6.3         Net Asset and Gearing

The Proposed Investment will not have any material effect on the net assets and gearing of NOVAMSC as the entire Subscription Consideration will be funded vide internally generated funds.

 

6.4         Earnings and earnings per Share (“EPS”)

The Proposed Investment which is expected to be completed by the 3rd quarter of 2018 and will not have a material effect to the consolidated earnings and EPS of NOVAMSC for the financial year ended 31 March 2019.

Barring any unforeseen circumstances, the Proposed Investment is expected to contribute positively to the consolidated earnings and EPS of NOVAMSC in the future when the DRS is ready to be marketed.

 

7.           HIGHEST PERCENTAGE RATIO APPLICABLE

The highest percentage ratio applicable to the Proposed Investment pursuant to the Rule 10.02 (g) of the ACE Market Listing Requirements of Bursa Malaysia Securities Berhad is 5.46%.

 

8.           APPROVALS REQUIRED AND INTER-CONDITIONALITY

The issuance is not subjected to any other approvals being obtained and is not conditional upon any other proposals undertaken or to be undertaken by NOVAMSC.

 

9.           INTERESTS OF DIRECTORS, MAJOR SHAREHOLDERS AND/OR PERSONS CONNECTED WITH THEM

Save as disclosed below, none of the Directors, major shareholders and/or persons connected to them have any interest, direct and/or indirect, in the Proposed Investment.

Mr. Lai is not a Director or major shareholder of NOVAMSC but is a Director of novaHEALTH. He is also a director and shareholder of EyRIS, and is a party to the Shareholders Agreement.
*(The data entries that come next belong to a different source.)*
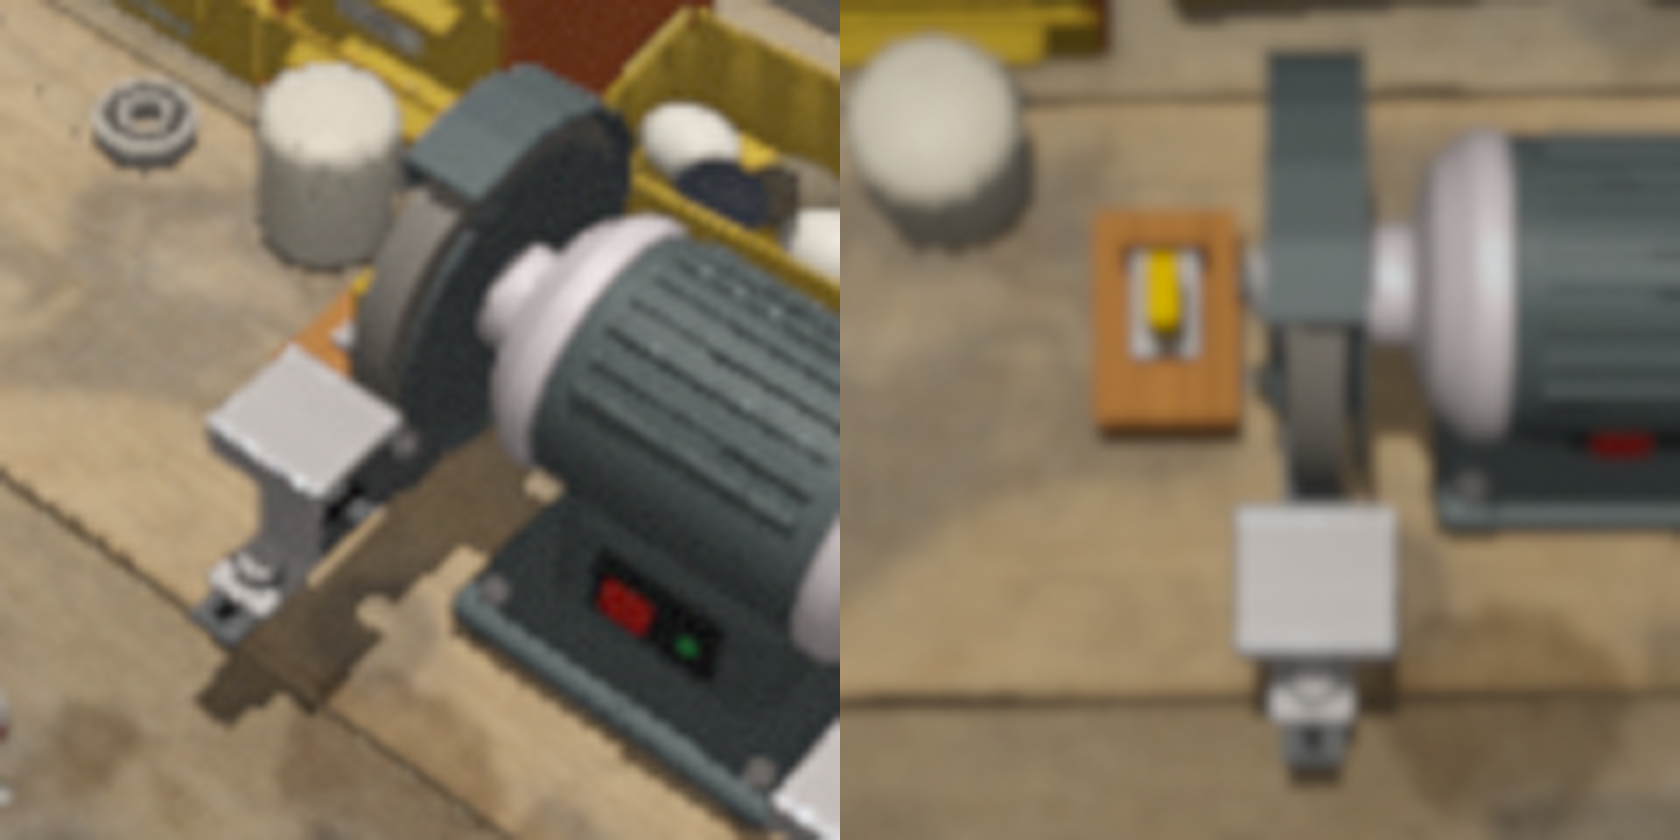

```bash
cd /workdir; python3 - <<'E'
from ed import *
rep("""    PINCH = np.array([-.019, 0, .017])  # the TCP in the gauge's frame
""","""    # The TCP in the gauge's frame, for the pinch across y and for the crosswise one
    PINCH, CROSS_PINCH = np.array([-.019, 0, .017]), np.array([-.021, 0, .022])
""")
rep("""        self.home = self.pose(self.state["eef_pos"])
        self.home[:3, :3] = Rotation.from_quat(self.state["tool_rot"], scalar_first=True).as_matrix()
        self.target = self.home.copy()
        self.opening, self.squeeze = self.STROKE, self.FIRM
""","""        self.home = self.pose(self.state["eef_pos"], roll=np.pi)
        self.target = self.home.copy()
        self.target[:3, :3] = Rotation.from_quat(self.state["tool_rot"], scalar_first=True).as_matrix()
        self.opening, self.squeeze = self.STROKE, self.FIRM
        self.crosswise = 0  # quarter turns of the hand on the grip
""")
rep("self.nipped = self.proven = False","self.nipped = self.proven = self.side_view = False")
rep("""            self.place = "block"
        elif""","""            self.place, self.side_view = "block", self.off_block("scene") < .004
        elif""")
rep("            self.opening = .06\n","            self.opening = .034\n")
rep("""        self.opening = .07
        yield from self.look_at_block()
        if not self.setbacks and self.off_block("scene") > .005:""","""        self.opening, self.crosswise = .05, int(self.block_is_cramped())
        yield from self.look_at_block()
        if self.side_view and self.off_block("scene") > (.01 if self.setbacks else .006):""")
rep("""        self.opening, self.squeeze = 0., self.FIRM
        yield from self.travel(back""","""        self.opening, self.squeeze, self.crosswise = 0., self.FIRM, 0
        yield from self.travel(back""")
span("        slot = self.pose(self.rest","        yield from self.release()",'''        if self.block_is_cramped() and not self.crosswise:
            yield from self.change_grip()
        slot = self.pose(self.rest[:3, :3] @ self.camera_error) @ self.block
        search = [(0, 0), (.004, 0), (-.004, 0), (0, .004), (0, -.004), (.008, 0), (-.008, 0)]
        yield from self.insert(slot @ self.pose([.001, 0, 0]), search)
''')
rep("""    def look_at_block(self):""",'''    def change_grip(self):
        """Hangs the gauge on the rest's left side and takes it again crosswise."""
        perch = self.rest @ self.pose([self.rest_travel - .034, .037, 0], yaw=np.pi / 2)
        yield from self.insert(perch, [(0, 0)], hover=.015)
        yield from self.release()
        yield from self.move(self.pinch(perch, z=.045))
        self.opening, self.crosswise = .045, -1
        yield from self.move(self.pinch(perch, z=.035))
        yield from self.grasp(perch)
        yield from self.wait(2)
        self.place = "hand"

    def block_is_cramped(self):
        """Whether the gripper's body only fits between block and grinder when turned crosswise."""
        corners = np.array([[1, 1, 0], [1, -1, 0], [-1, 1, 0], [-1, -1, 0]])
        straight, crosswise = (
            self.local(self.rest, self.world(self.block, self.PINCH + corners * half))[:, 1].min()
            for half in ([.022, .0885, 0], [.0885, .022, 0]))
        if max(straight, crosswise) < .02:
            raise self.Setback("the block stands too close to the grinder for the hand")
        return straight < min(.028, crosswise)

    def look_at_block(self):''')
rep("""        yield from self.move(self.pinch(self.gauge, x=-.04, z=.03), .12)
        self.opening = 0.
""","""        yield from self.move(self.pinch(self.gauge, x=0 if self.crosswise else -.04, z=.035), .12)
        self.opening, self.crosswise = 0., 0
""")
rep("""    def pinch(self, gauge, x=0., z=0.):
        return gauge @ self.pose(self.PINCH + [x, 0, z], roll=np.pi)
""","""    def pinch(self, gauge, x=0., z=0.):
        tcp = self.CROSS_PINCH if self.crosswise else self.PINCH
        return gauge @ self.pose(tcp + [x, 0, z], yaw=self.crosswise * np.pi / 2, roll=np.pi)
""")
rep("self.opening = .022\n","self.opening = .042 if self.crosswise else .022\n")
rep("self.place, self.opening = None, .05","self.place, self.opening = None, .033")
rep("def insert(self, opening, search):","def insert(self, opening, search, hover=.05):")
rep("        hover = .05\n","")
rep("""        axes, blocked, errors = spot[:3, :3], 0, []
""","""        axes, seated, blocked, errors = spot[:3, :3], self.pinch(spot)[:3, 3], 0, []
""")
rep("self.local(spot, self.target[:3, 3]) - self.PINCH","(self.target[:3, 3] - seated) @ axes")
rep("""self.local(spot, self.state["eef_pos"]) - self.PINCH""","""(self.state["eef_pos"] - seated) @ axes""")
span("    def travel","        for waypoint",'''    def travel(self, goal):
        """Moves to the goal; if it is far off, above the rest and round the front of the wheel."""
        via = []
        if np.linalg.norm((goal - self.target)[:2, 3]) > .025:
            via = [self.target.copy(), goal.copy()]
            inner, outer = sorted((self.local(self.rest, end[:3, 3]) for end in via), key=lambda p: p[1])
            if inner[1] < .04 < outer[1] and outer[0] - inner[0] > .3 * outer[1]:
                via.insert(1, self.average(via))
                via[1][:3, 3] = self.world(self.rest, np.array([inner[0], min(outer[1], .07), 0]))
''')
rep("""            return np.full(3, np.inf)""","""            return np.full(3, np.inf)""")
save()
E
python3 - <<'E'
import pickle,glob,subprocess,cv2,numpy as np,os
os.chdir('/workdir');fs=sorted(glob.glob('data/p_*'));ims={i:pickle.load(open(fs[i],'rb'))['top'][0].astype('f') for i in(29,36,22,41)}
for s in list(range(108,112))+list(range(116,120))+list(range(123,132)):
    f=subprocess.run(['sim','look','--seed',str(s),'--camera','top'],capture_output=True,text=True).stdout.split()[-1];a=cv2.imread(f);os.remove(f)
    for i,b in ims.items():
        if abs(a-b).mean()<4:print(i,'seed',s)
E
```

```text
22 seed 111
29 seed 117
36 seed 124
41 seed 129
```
However, pursuant to Paragraph 10.08(9) of the ACE Market Listing Requirements of Bursa Malaysia Securities Berhad, the Company is exempted from the following:-

(i)         issuing a circular to shareholders;

(ii)       obtaining shareholders’ approval of the transaction in general meeting; and

(iii)      appointing a main adviser and independent adviser, as the case may be.

 

10.        TRANSACTION WITH RELATED PARTIES FOR THE PRECEDING 12 MONTHS

There were no transactions between the NOVAMSC Group and Mr. Lai for the past 12 months preceding the date of this announcement.

 

11.      DIRECTORS’ STATEMENT

The Board having considered all aspects of the Proposed Acquisition, including but not limited to the basis of the Subscription Consideration, rationale, prospects and financial effects of the Proposed Investment, is of the opinion that the Proposed Investment:-

(i)             is in the best interest of the Company;

(ii)            is fair, reasonable and on normal commercial terms; and

(iii)          is not detrimental to the interest of the minority shareholders of the Company.

 

12.     AUDIT COMMITTEE’S STATEMENT

The Audit Committee of NOVAMSC, having taking into consideration all aspects of the Proposed Investment, including but not limited to the basis of the purchase consideration, rationale, prospects and financial effects of the Proposed Investment, is of the opinion that the Proposed Investment:-

(i)             is in the best interest of the Company;

(ii)            is fair, reasonable and on normal commercial terms; and

(iii)          is not detrimental to the interest of the minority shareholders of the Company.

 

13.     ESTIMATED TIMEFRAME FOR COMPLETION

Barring any unforeseen circumstances, the Board expects the new EyRIS Shares to be issued and allotted to novaHEALTH by the fourth quarter of 2018.

 

14.         DOCUMENTS FOR INSPECTION

A copy of the Shareholders Agreement will be made available for inspection at the registered office of NOVAMSC at No. 1 & 1A, 2nd Floor (Room 2), Jalan Ipoh Kecil, 50350 Kuala Lumpur during normal business hours from Monday to Friday (except public holidays) for a period of three (3) months from the date of this announcement.

 

This announcement is dated 17 August 2018.